La propaganda de izquierda según la cual el comunismo es el opuesto al nazismo dada su inclinación capitalista generaría también una fuerte reacción de uno de los maestros de Hayek, el economista austríaco Ludwig von Mises. En una carta a The New York Times de 1942, Mises resumiría el modelo económico nazi de este modo: “El modelo alemán de socialismo se caracteriza por mantener, aunque solo nominalmente, algunas instituciones del capitalismo. El trabajo, por supuesto, ya no es una ‘mercancía'; el mercado laboral ha sido abolido solemnemente; el gobierno fija los salarios y asigna a cada trabajador el lugar donde debe trabajar. La propiedad privada ha permanecido nominalmente intacta. Sin embargo, en la práctica, los antiguos empresarios han sido reducidos a la condición de gerentes de tienda. El gobierno les dice qué y cómo producir, a qué precios y a quién comprar, a qué precios y a quién vender. Las empresas pueden protestar contra mandatos inoportunos, pero la decisión final recae en las autoridades. (…) El intercambio mercantil y el emprendimiento son, por lo tanto, solo una farsa. El gobierno, no las demandas de los consumidores, dirige la producción; el gobierno, no el mercado, fija los ingresos y gastos de cada individuo. Este es el socialismo con la apariencia externa del capitalismo: planificación integral y control total de todas las actividades económicas por parte del gobierno”.
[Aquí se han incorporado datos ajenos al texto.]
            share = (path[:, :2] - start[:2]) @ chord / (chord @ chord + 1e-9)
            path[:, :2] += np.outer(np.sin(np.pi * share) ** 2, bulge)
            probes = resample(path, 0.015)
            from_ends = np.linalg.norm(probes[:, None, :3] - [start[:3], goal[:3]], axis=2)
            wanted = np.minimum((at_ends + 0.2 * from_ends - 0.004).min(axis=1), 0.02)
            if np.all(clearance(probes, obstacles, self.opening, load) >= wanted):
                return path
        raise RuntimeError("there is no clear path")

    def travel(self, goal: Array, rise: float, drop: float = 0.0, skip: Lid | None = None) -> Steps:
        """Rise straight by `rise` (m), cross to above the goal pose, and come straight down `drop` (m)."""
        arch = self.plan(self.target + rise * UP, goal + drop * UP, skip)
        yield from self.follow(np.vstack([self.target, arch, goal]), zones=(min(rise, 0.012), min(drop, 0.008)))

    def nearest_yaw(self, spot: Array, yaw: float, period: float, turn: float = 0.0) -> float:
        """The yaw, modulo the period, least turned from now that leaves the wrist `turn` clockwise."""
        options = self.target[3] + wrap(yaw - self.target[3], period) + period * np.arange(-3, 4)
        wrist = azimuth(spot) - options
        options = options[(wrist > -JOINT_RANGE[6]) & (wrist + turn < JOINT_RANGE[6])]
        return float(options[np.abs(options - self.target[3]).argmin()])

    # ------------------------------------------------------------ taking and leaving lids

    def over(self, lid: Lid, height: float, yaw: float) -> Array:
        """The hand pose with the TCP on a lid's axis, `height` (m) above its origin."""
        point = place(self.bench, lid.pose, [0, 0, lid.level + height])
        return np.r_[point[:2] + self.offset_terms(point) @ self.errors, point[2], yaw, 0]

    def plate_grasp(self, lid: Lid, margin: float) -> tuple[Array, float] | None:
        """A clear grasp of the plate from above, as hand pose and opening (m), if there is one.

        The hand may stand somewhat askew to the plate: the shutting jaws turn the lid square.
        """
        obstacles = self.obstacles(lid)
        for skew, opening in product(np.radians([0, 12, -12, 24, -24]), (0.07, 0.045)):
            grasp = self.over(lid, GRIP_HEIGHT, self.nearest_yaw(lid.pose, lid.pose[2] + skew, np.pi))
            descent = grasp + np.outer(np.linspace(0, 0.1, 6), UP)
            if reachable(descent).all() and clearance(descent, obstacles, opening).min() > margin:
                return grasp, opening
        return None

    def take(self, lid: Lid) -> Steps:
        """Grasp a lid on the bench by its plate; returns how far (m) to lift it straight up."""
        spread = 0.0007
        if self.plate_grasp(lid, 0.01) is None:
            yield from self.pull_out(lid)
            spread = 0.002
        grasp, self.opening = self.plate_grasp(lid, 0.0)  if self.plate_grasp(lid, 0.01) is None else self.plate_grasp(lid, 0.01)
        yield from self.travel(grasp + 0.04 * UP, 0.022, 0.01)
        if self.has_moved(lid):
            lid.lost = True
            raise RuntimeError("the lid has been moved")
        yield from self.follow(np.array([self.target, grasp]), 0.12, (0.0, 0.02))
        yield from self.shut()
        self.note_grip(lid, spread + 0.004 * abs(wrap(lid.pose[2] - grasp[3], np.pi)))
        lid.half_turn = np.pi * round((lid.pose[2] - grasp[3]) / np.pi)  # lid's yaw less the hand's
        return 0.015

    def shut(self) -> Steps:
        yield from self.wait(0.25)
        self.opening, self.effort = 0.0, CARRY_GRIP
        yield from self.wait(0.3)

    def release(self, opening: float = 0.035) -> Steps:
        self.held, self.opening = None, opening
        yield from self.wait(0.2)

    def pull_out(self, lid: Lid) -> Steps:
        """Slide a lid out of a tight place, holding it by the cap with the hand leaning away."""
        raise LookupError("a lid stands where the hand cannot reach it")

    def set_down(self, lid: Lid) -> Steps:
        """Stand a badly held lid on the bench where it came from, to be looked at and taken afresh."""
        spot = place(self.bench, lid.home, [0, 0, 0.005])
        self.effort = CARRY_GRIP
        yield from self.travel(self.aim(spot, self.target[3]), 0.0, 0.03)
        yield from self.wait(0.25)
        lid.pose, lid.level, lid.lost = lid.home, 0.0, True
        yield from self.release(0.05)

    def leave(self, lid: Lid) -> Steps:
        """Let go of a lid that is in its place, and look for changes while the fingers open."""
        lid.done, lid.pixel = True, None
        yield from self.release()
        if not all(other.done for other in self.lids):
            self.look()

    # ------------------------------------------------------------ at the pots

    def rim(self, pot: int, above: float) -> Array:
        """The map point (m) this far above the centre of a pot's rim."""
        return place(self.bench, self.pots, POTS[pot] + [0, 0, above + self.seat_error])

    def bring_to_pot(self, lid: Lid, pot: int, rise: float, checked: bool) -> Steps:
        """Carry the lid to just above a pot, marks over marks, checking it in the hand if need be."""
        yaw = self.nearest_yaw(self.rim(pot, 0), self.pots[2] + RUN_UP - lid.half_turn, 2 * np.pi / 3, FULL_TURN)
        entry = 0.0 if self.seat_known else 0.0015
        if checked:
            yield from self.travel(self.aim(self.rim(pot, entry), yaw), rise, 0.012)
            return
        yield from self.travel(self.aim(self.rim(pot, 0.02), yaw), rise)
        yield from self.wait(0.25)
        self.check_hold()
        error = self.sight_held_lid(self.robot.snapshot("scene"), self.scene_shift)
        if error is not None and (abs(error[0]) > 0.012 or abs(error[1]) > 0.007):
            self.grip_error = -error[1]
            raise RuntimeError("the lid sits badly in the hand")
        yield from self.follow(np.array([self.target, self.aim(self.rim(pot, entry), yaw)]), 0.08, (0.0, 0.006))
El carácter socialista de la economía nazi sería también reconocido por el intelectual marxista y miembro de la escuela de Frankfurt, Friedrich Pollock, en 1941. Pollock afirmaría que “el nazismo debería describirse como la destrucción de todos los rasgos esenciales de la propiedad privada”. Esto era algo que el mismo Hitler se enorgullecía de repetir. En 1941 declaró que “un uso sensato de los poderes de una nación solo puede lograrse con una economía planificada centralmente”. Y en 1942 sostendría que “los industriales que no quieran someterse a las directivas que emitimos tendrán que perder sus plantas sin importar si luego se arruinarán económicamente”. El mismo año afirmaba que el éxito nazi se debía a que “la dirección de la economía se había vuelto gradualmente más controlada por el Estado”. Solo así, añadió Hitler, había sido posible “imponer el objetivo nacional general contra los intereses de grupos individuales”, concluyendo que “incluso después de la guerra, no podríamos renunciar al control estatal de la economía, porque entonces cada grupo de interés pensaría exclusivamente en el cumplimiento de sus deseos”.
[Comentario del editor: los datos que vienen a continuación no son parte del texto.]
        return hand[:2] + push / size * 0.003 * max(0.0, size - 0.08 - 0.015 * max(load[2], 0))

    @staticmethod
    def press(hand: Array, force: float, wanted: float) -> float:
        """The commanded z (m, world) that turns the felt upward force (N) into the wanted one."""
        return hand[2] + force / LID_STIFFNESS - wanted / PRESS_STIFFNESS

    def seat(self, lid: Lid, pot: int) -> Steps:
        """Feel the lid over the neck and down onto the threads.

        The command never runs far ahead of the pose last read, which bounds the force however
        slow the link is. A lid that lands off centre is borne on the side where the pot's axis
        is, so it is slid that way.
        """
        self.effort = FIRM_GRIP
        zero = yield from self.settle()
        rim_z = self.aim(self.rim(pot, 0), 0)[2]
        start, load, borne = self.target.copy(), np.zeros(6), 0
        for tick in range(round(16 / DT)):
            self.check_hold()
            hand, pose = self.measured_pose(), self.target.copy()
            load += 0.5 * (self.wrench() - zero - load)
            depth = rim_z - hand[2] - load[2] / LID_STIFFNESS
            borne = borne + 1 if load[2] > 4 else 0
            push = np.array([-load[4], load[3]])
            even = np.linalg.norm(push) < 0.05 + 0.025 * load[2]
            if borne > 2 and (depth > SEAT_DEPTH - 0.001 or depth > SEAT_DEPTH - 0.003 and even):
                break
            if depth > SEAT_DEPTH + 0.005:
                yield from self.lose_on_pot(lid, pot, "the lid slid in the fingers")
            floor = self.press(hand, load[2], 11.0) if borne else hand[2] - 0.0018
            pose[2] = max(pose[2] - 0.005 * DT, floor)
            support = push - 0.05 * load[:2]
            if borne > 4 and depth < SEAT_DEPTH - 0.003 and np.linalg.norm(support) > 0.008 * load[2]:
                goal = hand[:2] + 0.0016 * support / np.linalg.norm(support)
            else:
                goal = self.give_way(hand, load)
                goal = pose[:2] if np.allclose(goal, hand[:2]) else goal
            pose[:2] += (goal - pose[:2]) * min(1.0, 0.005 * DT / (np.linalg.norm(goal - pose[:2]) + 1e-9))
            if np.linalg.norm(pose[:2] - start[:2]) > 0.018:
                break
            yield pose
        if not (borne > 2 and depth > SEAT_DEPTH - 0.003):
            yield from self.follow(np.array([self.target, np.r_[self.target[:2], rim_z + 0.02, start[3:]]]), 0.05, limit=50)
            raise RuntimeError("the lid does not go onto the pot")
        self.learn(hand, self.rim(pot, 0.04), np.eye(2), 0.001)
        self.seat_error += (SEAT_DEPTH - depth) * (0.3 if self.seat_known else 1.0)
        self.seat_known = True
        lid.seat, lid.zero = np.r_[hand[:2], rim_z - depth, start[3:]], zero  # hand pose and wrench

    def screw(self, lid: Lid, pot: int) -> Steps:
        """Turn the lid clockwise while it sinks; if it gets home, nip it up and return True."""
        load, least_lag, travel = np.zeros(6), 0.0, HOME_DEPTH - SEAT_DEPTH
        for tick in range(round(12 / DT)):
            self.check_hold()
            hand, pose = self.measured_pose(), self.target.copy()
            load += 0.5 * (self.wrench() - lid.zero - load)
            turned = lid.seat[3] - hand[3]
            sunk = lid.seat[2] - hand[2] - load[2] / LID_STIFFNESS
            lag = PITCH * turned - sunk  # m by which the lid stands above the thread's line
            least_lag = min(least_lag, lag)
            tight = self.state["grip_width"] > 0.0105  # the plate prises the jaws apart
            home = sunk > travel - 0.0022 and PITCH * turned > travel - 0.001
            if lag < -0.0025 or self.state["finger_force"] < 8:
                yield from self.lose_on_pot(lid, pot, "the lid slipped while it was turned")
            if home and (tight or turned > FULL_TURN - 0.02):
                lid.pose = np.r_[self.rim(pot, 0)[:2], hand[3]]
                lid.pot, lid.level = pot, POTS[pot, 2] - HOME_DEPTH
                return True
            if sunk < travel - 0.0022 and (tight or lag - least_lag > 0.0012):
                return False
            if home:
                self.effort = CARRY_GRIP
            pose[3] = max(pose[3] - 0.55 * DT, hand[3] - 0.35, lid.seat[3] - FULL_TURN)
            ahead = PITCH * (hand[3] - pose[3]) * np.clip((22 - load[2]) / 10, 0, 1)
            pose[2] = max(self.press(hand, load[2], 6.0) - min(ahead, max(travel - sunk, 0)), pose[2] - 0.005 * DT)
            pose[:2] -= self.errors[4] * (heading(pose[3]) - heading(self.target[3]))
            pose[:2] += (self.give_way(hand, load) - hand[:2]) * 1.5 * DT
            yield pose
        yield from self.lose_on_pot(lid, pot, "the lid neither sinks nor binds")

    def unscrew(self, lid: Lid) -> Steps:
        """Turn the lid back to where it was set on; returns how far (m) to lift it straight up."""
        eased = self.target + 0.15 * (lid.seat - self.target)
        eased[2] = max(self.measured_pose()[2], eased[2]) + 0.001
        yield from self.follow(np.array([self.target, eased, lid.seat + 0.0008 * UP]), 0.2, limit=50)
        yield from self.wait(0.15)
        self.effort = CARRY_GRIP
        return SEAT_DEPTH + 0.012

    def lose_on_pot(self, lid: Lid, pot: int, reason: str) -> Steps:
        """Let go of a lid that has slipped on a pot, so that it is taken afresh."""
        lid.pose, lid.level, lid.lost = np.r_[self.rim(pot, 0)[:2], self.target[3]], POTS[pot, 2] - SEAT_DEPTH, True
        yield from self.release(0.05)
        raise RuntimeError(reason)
Para Hitler, Stalin era un “genio” al que había que tenerle “un respeto incondicional”, pues “su planificación económica” era “tan abarcadora que solo la supera nuestro propio Plan Cuatrienal”. Hitler insistía, además, en que los intereses del colectivo debían ser anteriores a los del individuo y que el Estado debía ser una gigantesca red de asistencia social que permitiera la construcción de un orden “socialmente justo”.
Todo el análisis anterior es relevante porque, si bien pocas personas intelectualmente honestas discutirían el carácter totalitario y genocida de las ideologías nazi y comunista, hasta el día de hoy muchos pretenden salvar la cara del comunismo sosteniendo que el nazismo, que tiene peor prensa precisamente debido a la propaganda a su favor, era capitalista.
La verdad, como enseña la historia, es que Hayek y Mises tenían razón cuando afirmaron que los nazis eran esencialmente comunistas disfrazados. Lo increíble es que existan personas que, sin ser comunistas, pretendan defender hoy al comunismo como si no fuera casi lo mismo que defender al nazismo.